MRI pattern recognition in multiple sclerosis normal-appearing brain areas

Affiliations

MRI pattern recognition in multiple sclerosis normal-appearing brain areas

Martin Weygandt et al. PLoS One. 2011.

Abstract

Objective: Here, we use pattern-classification to investigate diagnostic information for multiple sclerosis (MS; relapsing-remitting type) in lesioned areas, areas of normal-appearing grey matter (NAGM), and normal-appearing white matter (NAWM) as measured by standard MR techniques.

Methods: A lesion mapping was carried out by an experienced neurologist for Turbo Inversion Recovery Magnitude (TIRM) images of individual subjects. Combining this mapping with templates from a neuroanatomic atlas, the TIRM images were segmented into three areas of homogenous tissue types (Lesions, NAGM, and NAWM) after spatial standardization. For each area, a linear Support Vector Machine algorithm was used in multiple local classification analyses to determine the diagnostic accuracy in separating MS patients from healthy controls based on voxel tissue intensity patterns extracted from small spherical subregions of these larger areas.

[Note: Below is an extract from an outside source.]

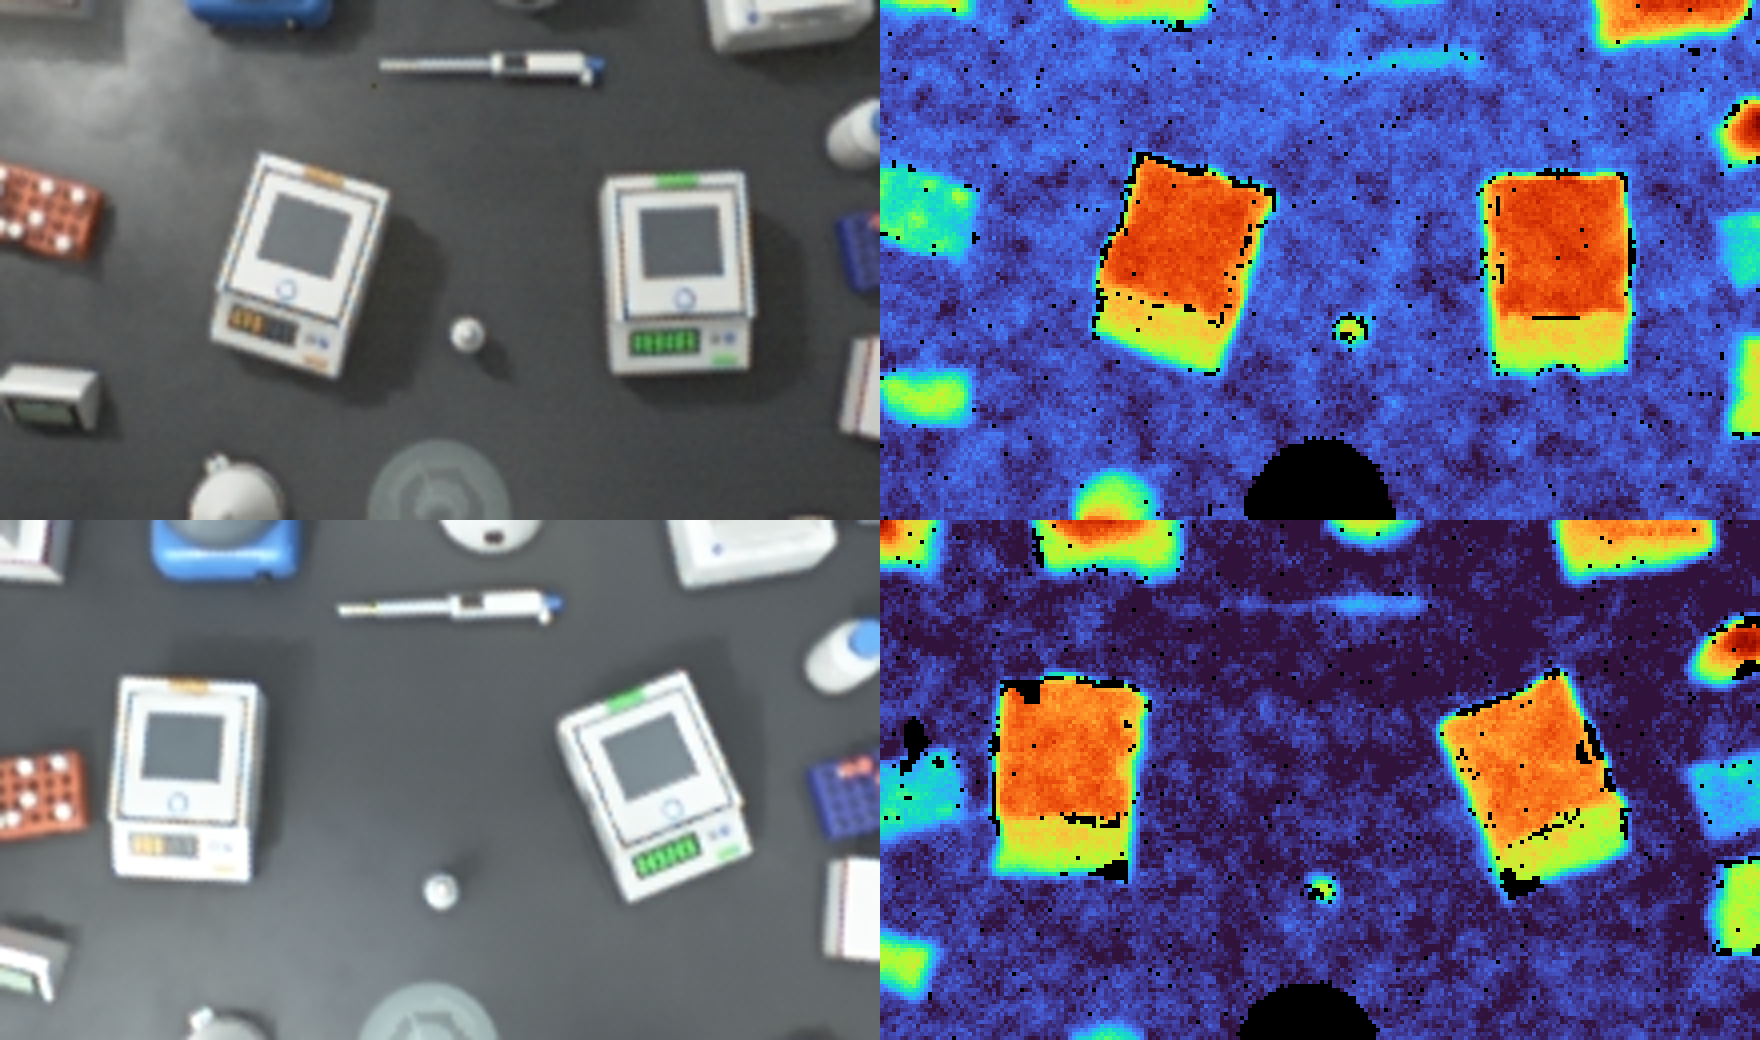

To control for covariates, we also excluded group-specific biases in deformation fields as a potential source of information.

Results: Among regions containing lesions a posterior parietal WM area was maximally informative about the clinical status (96% accuracy, p<10(-13)). Cerebellar regions were maximally informative among NAGM areas (84% accuracy, p<10(-7)). A posterior brain region was maximally informative among NAWM areas (91% accuracy, p<10(-10)).

Interpretation: We identified regions indicating MS in lesioned, but also NAGM, and NAWM areas. This complements the current perception that standard MR techniques mainly capture macroscopic tissue variations due to focal lesion processes. Compared to current diagnostic guidelines for MS that define areas of diagnostic information with moderate spatial specificity, we identified hotspots of MS associated tissue alterations with high specificity defined on a millimeter scale.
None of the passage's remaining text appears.